Turns out, the joke was on Kathy Griffin

What can happen to a comedy writer on a really slow day:

"Hey, here's a kooky concept," Kathy Griffin apparently mused. "Why don't I pose for a picture while holding a fake severed head of President Trump? Then I'll post it on social media!"

Everyone knows how that worked out.

After an instant backlash, Griffin apologized, admitting the stunt was "stupid." She lost several stand-up gigs, and CNN fired her from her co-hosting role with Anderson Cooper on the annual New Year's Eve broadcast.

She also held a strange press conference that veered from remorse to a rant against the Trumps for trying to sabotage her career, a feat she single-handedly achieved with no assistance from the First Family.

"I'm not afraid of Donald Trump. I've dealt with older white guys trying to keep me down my whole life, my whole career," Griffin fumed. "He picked the wrong redhead. This wouldn't be happening to a guy. This is a woman thing."

So wait Chris Rock could wave a fake bloody Trump head on stage and nobody would get upset? Seriously?

Griffin's attorney, Lisa Bloom, added this: "It is Trump who should apologize for being the most woman-hating and tyrannical president in history."

Very helpful, Lisa. You should open your own PR agency.

Meanwhile other veteran comedians such as Jerry Seinfeld and Ricky Gervais have spoken out in Griffin's defense, dismissing the faux decapitation photo as a really bad joke for which she should be forgiven.

Technically, though, it wasn't just a bad joke, because even bad jokes are devised with a hope of making somebody laugh. As a rule of comedy, public beheadings and political assassinations are two subjects that seldom crack up an audience, especially when combined in the same gag.

Whether it's a cartoon, column or TV sketch, sharp political humor always pisses off somebody, but it's typically delivered with a premise-and a point to be made.

Displaying the fake head of a sitting president like a trophy bass doesn't even qualify as a failed attempt at wit. It isn't cutting-edge art. It isn't pushing any envelope.

It's just an ugly, unsophisticated political statement. Barack Obama was the target of similarly morbid messaging, though it was usually posted by anonymous degenerates, not celebrities (unless you count Ted Nugent).

Even people who can't stand Trump were repulsed by the Griffin photo.

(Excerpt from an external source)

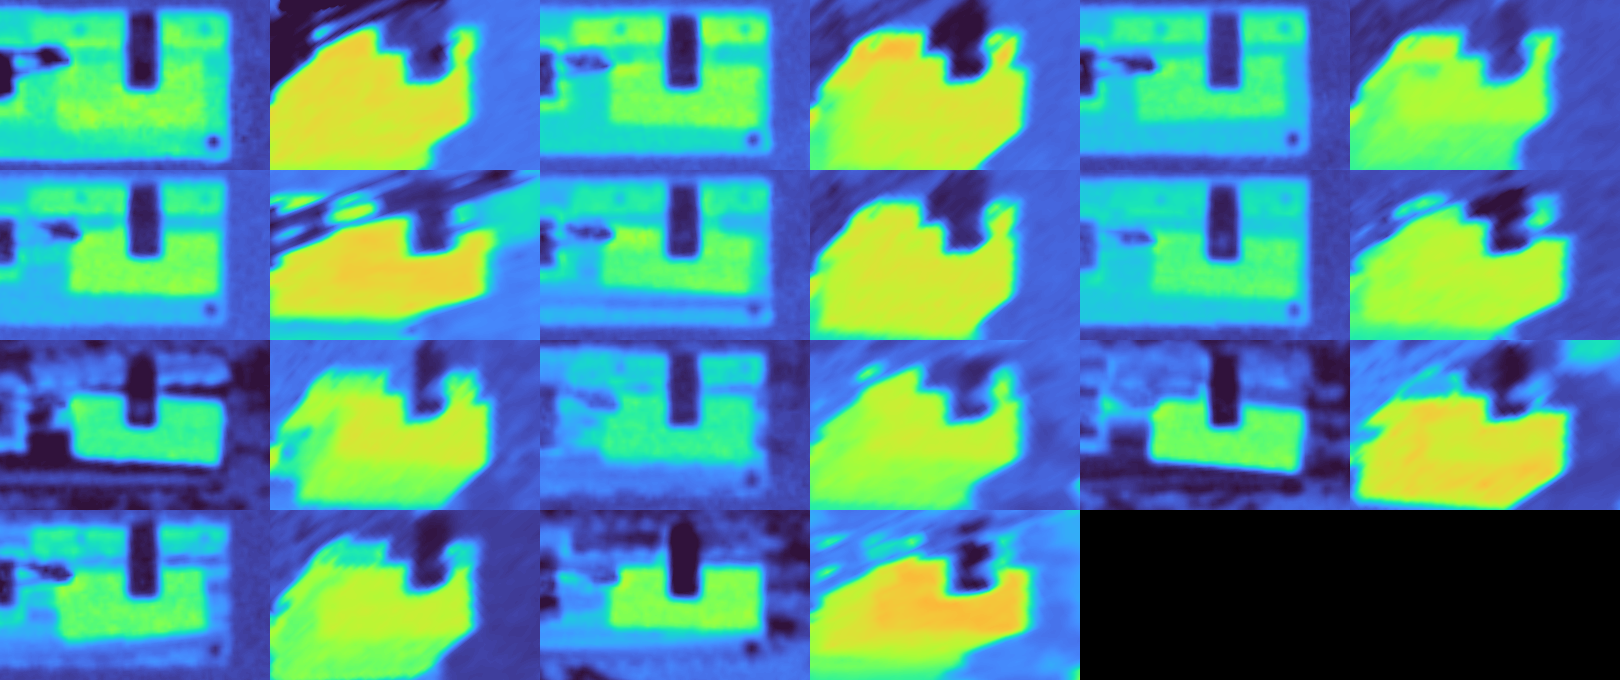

You know who else probably didn't find it so hilarious? The family of Daniel Pearl, the Wall Street Journal reporter who was beheaded on video by al-Qaida in 2002. Or the families of James Foley and Steven Sotloff, two other journalists decapitated in front of cameras by the Islamic State in 2014.

Or the family of British aid worker David Haines, who was kidnapped in Syria and beheaded for another Islamic State video. Or the loved ones of any of the victims whose barbaric murders have been gloatingly posted by jihadists on the Internet.

Griffin insisted her spoof was aimed strictly at Trump, which, if true, reveals a serious lull in her creative process. A decapitation gag is the cleverest idea you can come up with?

No other new president has provided such rich material for those in the humor industry. The Trump White House is basically a nonstop factory of free jokes.

Not since Bill Clinton's Monica Lewinsky scandal have comedy writers had it so easy. Witness the soaring TV ratings for "Saturday Night Live" and Alec Baldwin's mercilessly "huge" impersonation of Trump.

Stephen Colbert's late-night show on CBS has surged since his opening monologue became a lacerating recap of what the president tweeted or did that day.

The news flow from the chaotic West Wing is so bountiful that John Oliver says his staff struggles to fit non-Trump segments into his terrific HBO program, "Last Week Tonight." Same goes for Trevor Noah on Comedy Central's "The Daily Show."

These days, any comedy writer who is unable to compose a legitimately funny joke based on what's happening in Washington needs to find another line of work. There might never again be such an unsettling abundance of inspiration.

It's always in such worrisome times when Americans look for relief-and occasional insight-from political humor.

But it's actually a serious job. If you treat it the way Griffin did, you end up as the punch line of your own terrible joke.